Posted on 7/5/17 at 5:50 pm to PurpleandGeauld
quote:
PurpleandGeauld
3) Any PETA people that bother SEC teams about their mascots get fed to an SEC mascot to be determined by drawing of lots. Non-carnivorous mascots if chosen, may defer to another SEC mascot of their choice.
Who exactly is "non-carnivorous"? Maybe Alabama because I don't believe elephants ever eat meat. SC - chickens eat grain, so guess that's 2.
Posted on 7/5/17 at 5:55 pm to southernboisb
Chickens will eat anything you throw in their coop even another chicken when it dies
I wouldn't say they are a herbivore
I wouldn't say they are a herbivore
This post was edited on 7/5/17 at 5:55 pm
Posted on 7/5/17 at 6:15 pm to East Coast Band
Send Auburn to the east.
Let Auburn keep Bama as crossover rival.
Let Auburn keep Bama as crossover rival.
Posted on 7/5/17 at 8:13 pm to Montgomery Hill
I also think they eat worms, so......
Posted on 7/5/17 at 8:30 pm to PurpleandGeauld
quote:
3) Any PETA people that bother SEC teams about their mascots get fed to an SEC mascot to be determined by drawing of lots. Non-carnivorous mascots if chosen, may defer to another SEC mascot of their choice.
I like this one.
Posted on 7/5/17 at 9:28 pm to Montgomery Hill
1) Move the SEC office to Atlanta and remove all the Bama brown-nosers that work there. (seriously...it's fricking sick.)

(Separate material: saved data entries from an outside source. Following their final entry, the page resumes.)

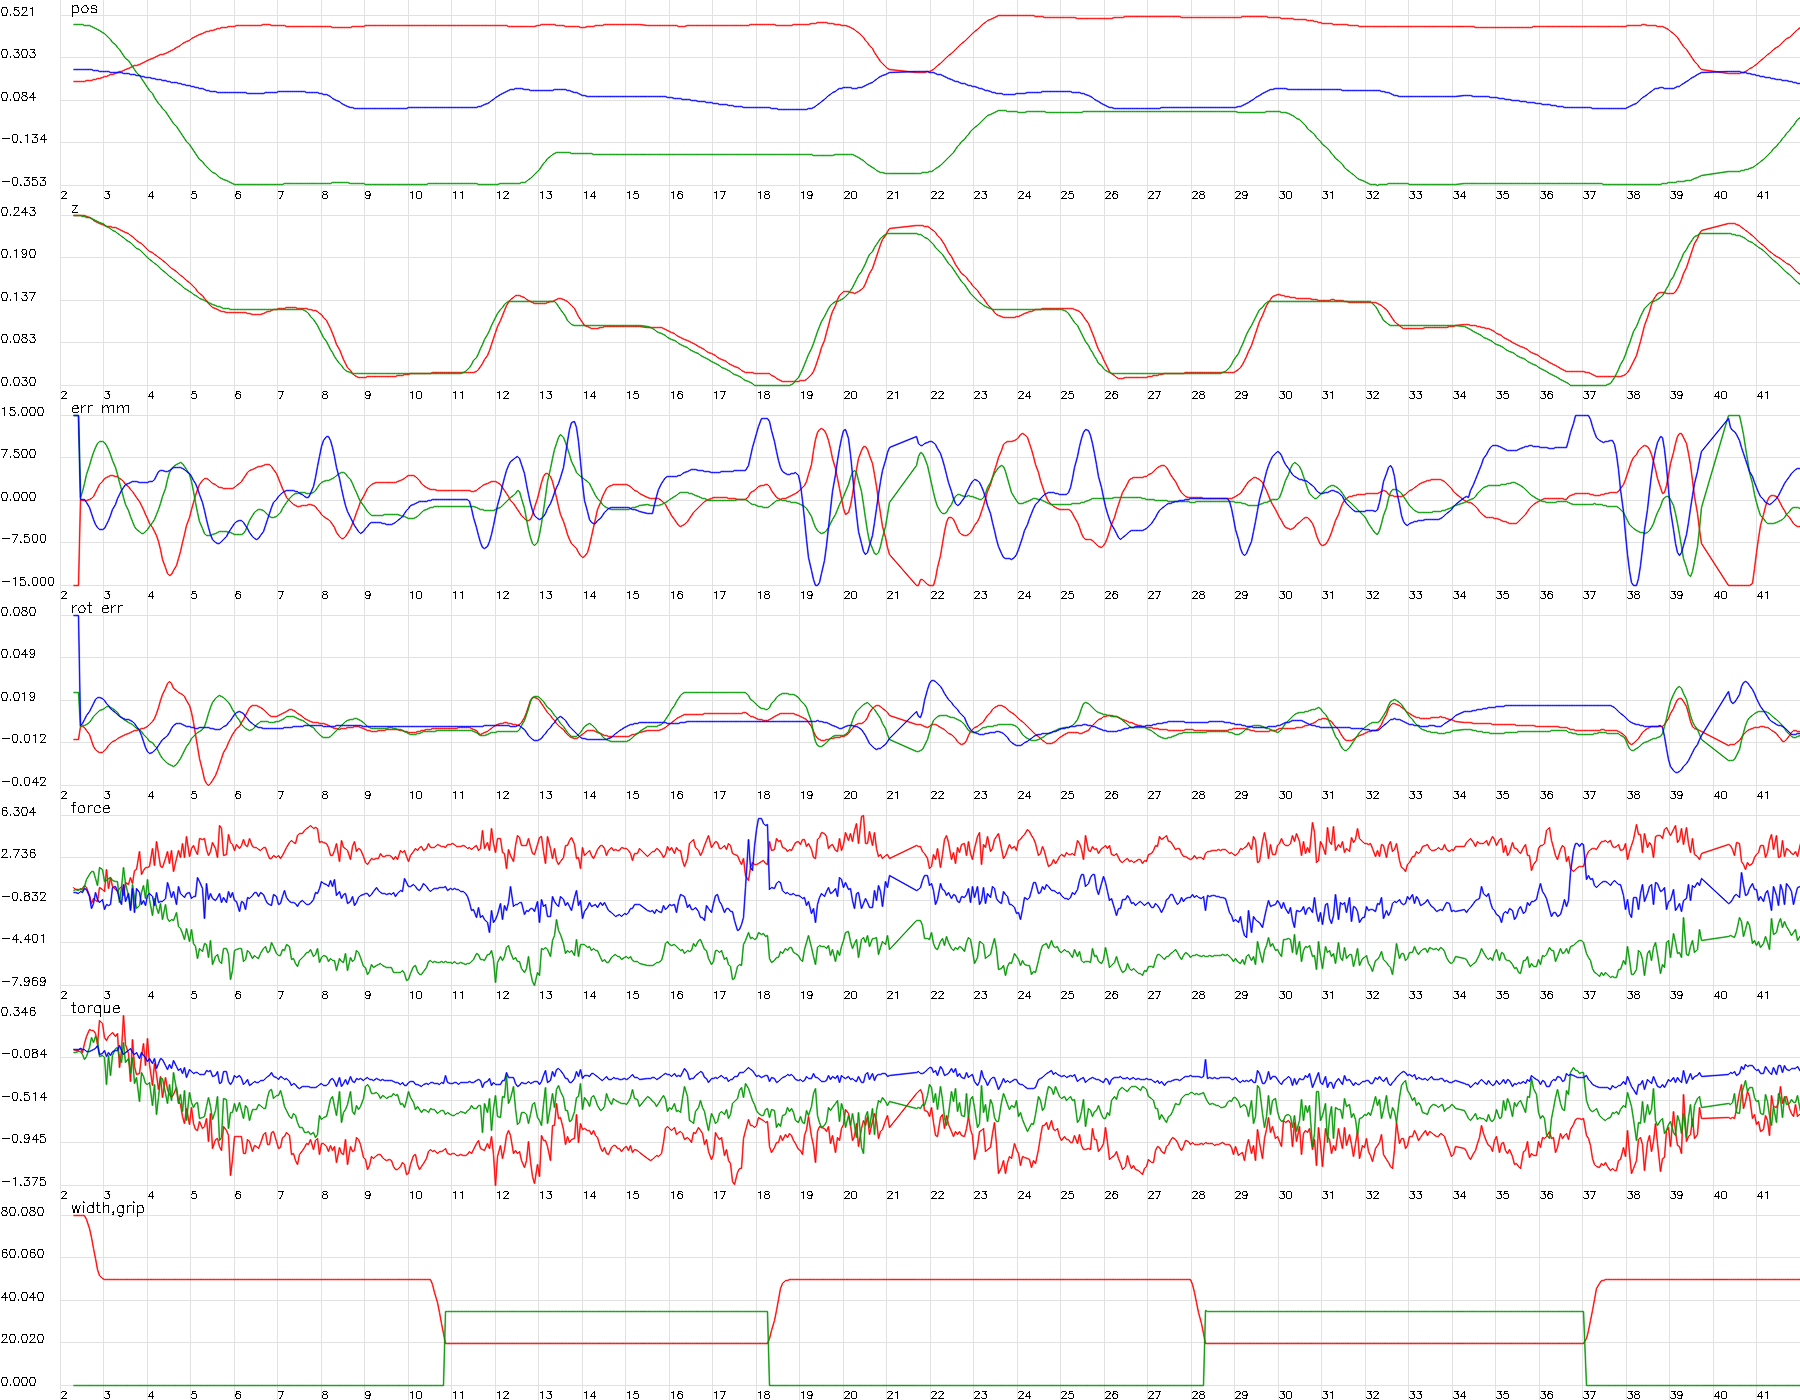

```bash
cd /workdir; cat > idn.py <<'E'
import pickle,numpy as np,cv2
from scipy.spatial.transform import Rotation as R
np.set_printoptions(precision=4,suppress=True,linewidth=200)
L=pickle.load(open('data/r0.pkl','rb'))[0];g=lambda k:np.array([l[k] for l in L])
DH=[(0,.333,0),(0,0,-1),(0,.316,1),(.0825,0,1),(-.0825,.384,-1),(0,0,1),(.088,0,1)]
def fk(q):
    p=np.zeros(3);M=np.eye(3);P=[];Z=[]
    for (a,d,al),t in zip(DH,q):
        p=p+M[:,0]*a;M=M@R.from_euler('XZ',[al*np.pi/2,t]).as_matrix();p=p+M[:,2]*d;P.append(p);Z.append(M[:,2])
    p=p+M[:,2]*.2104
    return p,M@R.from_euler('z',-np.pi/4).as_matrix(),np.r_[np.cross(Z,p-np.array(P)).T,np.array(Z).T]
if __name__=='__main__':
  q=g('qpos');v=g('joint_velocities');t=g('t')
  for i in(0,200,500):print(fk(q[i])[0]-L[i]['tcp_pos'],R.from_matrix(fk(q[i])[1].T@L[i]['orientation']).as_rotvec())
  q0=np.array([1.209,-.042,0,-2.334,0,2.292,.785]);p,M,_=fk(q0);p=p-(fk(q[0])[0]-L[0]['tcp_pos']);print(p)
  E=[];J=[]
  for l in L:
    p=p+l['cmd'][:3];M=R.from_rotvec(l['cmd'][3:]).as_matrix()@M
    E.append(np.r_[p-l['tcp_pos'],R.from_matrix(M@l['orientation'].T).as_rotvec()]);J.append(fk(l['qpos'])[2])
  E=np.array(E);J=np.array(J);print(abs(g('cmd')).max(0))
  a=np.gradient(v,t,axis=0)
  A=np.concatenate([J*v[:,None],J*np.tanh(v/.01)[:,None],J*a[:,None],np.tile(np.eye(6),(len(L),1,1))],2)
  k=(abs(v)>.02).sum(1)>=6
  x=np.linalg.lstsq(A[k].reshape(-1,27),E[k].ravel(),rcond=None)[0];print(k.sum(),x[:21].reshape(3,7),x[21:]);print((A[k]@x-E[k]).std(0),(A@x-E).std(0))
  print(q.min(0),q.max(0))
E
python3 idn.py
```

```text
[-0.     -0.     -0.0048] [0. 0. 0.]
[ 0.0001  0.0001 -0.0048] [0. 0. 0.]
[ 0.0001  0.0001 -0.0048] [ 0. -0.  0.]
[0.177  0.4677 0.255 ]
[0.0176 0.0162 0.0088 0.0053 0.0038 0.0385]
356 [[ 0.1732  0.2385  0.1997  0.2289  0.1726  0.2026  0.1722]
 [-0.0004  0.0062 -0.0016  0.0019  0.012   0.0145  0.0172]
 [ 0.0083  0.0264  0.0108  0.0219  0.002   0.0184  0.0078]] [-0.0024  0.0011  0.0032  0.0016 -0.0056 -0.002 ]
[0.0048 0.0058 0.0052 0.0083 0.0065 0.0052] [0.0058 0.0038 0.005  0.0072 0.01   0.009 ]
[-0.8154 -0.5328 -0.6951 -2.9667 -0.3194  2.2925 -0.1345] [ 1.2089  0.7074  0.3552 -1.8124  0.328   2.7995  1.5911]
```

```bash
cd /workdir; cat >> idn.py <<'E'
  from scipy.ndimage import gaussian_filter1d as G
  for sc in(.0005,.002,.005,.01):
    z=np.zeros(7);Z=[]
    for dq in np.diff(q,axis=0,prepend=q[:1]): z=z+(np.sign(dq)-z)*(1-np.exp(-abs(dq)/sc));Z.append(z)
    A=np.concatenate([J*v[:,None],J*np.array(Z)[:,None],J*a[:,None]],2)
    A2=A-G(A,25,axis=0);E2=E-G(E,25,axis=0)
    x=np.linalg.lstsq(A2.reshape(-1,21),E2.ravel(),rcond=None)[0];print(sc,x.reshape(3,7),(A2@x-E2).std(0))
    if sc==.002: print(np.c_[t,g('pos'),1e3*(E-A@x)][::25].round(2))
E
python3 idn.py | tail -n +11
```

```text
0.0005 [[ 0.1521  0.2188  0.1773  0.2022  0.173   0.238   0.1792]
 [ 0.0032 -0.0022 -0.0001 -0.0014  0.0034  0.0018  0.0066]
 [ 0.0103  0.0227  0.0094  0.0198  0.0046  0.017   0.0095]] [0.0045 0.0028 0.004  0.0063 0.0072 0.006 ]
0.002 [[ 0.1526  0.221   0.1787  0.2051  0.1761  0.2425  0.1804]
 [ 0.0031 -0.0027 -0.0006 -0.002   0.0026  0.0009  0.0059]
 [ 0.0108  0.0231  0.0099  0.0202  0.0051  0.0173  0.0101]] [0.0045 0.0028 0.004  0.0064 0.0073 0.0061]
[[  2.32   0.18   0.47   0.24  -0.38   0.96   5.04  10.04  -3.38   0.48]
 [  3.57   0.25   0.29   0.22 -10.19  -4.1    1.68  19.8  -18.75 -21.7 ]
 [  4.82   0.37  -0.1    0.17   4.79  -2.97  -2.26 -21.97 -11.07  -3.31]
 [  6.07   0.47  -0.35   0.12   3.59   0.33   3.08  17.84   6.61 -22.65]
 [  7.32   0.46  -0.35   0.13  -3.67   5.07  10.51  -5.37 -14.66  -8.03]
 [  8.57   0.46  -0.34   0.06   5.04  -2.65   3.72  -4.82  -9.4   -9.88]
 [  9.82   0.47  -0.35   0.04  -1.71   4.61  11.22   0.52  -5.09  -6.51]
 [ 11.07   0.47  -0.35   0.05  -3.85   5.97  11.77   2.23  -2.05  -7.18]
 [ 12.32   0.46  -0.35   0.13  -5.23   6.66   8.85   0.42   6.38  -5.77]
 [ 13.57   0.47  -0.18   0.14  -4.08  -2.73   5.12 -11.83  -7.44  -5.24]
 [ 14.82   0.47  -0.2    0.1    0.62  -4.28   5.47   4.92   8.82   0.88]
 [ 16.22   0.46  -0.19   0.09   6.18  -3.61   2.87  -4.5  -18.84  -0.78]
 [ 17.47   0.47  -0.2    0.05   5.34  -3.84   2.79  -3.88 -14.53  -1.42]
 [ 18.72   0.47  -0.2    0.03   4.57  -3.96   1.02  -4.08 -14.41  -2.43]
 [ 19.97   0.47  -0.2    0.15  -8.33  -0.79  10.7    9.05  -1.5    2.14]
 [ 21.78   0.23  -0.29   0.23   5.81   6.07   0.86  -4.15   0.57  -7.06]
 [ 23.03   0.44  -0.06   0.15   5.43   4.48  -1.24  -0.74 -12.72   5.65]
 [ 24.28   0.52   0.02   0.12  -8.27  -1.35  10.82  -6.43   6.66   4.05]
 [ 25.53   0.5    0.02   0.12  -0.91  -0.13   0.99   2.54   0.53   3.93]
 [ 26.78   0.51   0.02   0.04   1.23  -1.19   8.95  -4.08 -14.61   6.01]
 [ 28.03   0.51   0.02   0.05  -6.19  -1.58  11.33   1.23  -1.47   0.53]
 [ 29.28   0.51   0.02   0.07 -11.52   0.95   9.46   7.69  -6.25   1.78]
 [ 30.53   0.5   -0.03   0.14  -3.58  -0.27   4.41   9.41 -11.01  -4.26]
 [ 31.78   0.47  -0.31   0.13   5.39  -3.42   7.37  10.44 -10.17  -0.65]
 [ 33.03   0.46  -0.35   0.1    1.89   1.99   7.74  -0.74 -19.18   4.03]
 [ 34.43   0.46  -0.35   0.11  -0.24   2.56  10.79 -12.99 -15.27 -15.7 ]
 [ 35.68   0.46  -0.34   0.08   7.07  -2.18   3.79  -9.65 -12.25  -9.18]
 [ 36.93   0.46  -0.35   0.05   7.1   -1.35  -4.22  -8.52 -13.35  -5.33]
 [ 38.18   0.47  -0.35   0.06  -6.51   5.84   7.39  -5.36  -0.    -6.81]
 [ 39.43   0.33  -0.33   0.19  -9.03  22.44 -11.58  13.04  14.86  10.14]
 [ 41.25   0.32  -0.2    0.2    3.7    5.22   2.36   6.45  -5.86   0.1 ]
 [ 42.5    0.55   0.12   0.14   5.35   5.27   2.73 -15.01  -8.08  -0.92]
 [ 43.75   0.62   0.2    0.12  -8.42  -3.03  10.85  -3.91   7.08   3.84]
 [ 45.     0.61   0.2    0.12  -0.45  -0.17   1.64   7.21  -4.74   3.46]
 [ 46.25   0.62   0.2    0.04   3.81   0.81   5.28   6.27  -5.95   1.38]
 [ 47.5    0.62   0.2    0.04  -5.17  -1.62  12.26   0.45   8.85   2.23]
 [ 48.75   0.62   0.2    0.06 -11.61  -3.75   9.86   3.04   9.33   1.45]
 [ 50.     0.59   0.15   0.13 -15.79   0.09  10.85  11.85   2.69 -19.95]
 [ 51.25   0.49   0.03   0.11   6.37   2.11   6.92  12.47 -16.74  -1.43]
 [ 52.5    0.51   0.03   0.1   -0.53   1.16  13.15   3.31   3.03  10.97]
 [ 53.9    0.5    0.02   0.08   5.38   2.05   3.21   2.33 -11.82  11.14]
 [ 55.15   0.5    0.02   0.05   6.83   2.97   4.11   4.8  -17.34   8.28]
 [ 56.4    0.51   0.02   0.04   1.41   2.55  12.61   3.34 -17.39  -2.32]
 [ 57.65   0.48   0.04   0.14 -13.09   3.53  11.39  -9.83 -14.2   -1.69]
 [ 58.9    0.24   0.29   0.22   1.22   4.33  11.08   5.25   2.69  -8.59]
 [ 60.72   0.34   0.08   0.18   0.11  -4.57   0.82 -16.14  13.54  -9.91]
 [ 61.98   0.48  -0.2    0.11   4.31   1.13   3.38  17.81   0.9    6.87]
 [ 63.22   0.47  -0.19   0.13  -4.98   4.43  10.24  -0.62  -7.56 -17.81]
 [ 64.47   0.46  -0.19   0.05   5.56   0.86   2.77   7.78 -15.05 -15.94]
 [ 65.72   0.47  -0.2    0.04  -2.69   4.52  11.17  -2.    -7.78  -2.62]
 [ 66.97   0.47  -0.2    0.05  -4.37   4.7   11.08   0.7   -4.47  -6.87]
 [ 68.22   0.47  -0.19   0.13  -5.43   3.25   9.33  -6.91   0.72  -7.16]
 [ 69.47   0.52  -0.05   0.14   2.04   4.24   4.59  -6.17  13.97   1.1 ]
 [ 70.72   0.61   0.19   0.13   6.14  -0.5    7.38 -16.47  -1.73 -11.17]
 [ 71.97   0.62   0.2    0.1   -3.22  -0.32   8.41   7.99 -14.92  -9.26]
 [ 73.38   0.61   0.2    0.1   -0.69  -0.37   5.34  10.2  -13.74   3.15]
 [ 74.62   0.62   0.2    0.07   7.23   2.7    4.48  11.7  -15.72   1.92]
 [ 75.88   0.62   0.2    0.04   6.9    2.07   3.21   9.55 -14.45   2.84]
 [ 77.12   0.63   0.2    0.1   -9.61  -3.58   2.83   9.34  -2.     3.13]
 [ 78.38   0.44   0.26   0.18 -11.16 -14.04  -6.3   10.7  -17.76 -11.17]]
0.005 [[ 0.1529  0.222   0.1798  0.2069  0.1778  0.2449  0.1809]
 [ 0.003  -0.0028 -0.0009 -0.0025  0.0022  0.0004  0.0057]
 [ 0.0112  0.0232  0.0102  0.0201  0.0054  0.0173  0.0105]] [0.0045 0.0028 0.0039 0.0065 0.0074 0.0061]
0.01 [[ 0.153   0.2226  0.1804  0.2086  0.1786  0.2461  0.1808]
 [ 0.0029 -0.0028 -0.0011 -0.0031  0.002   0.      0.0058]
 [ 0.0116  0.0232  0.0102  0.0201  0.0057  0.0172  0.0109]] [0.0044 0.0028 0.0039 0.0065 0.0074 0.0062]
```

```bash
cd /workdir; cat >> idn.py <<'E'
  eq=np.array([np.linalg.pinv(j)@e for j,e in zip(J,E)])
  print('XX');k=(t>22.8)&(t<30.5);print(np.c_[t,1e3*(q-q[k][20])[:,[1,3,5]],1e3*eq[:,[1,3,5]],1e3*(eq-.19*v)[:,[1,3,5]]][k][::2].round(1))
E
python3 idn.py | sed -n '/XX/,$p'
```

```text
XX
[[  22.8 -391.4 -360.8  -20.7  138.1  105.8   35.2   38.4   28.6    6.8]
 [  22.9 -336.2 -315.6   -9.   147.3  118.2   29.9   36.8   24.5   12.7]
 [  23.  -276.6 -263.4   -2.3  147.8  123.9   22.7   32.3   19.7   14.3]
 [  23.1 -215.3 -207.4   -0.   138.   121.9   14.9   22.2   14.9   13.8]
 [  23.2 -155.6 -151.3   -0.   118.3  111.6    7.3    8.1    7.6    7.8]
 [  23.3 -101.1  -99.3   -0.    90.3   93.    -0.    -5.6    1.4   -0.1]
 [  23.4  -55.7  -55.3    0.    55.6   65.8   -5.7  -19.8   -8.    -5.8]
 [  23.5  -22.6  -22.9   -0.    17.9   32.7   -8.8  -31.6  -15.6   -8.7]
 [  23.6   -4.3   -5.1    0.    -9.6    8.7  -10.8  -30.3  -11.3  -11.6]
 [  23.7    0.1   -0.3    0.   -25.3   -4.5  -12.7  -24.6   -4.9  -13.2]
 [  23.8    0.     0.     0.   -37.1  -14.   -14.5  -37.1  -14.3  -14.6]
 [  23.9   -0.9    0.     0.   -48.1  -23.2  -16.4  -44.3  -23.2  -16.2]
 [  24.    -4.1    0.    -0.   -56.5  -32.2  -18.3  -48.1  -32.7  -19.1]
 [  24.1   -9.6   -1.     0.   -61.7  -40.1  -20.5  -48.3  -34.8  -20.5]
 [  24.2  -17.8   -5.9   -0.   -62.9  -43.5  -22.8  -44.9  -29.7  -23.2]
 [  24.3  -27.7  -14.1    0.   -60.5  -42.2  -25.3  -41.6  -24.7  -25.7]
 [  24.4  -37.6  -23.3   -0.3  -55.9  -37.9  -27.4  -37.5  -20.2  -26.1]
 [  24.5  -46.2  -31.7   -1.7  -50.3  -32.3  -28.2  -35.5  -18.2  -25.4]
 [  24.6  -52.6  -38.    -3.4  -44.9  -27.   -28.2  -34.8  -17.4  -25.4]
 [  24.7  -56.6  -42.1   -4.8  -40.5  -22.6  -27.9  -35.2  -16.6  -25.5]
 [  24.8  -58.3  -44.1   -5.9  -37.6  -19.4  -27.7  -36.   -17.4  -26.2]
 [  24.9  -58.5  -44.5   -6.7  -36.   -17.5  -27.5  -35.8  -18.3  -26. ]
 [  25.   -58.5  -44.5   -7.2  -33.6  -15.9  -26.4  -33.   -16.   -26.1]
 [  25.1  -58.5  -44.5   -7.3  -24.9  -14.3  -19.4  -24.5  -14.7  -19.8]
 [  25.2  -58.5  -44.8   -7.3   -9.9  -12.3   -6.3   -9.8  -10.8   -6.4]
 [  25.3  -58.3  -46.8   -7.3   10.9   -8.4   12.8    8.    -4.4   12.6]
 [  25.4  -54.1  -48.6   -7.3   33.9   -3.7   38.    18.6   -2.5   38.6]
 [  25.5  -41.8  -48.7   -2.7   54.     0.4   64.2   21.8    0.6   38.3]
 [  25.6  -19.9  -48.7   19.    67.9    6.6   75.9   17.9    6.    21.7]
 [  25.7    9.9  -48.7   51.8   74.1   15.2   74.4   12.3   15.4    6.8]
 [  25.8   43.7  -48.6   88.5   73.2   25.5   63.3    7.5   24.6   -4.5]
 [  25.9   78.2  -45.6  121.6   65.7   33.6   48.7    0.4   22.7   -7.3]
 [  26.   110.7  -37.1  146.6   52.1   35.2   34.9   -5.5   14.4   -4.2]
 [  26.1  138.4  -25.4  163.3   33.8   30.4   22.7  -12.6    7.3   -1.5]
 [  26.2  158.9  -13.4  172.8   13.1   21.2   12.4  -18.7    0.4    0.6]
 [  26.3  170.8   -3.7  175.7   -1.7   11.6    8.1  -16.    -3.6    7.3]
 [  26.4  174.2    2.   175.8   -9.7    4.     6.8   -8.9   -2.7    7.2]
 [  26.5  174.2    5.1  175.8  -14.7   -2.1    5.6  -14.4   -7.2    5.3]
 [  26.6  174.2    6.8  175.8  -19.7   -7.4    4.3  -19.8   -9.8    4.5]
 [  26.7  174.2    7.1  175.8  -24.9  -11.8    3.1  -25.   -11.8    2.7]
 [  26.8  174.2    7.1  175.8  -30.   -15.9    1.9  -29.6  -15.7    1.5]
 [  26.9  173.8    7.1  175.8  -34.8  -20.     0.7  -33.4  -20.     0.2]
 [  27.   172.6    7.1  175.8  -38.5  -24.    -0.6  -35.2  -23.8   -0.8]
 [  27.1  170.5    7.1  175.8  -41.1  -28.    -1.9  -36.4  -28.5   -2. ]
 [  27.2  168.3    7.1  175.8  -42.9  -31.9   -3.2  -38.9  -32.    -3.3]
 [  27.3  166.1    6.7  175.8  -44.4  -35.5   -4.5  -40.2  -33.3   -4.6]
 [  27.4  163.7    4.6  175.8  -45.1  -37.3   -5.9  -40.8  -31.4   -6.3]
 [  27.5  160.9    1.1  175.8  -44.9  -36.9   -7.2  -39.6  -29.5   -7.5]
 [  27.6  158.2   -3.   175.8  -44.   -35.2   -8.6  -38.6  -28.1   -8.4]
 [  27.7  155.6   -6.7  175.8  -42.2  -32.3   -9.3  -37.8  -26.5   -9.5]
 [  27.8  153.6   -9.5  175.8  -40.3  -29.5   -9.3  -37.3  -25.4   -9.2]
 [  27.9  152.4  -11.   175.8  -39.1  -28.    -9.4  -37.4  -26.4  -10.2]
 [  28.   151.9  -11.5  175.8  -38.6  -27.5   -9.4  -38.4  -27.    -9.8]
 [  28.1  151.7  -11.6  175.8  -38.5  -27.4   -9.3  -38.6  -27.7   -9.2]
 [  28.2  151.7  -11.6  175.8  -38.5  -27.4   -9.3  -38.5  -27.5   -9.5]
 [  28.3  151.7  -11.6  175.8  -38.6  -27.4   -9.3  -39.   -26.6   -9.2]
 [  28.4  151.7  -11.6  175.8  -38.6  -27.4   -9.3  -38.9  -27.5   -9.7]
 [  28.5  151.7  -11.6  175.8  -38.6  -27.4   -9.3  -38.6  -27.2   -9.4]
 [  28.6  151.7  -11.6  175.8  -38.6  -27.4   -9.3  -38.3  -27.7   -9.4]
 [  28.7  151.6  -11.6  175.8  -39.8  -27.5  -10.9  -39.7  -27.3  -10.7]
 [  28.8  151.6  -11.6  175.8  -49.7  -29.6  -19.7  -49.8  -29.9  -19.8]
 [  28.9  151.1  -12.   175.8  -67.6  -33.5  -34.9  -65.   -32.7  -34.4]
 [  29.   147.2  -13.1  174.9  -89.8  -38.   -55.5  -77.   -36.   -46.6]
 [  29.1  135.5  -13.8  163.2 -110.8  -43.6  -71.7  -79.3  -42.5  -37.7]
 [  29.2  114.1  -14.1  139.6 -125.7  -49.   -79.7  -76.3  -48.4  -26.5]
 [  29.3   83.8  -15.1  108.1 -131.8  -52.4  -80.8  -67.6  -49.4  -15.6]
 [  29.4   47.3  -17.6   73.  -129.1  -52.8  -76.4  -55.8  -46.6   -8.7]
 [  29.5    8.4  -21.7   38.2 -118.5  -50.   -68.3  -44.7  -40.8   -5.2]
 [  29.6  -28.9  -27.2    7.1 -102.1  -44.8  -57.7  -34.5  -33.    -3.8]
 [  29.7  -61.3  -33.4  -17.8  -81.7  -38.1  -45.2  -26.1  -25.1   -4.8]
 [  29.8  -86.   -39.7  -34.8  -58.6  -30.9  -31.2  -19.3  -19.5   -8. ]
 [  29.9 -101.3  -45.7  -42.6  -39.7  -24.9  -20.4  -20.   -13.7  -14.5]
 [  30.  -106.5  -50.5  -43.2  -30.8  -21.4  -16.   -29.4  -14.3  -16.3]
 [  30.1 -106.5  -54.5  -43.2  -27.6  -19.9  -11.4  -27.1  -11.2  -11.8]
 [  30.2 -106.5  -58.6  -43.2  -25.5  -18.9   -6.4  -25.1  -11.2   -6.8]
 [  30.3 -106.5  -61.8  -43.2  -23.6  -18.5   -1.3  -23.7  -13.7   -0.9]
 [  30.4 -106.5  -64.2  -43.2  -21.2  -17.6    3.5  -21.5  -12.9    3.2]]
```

2) Have a weather-clause with a mutually agreed upon Plan-B site before all games (as part of the SEC meetings) No more of this LSU-UF bullshite.
3) No more 11AM games...period.
4) Release the players from their scholarships immediately if a coaching change takes place. it's silly that a player has to sit out a year.
5) Have an independent firm agreed upon by the schools with investigators who have no ties to the southeast or the schools to routinely investigate recruiting practices and booster groups.
2) Have a weather-clause with a mutually agreed upon Plan-B site before all games (as part of the SEC meetings) No more of this LSU-UF bullshite.
3) No more 11AM games...period.
4) Release the players from their scholarships immediately if a coaching change takes place. it's silly that a player has to sit out a year.
5) Have an independent firm agreed upon by the schools with investigators who have no ties to the southeast or the schools to routinely investigate recruiting practices and booster groups.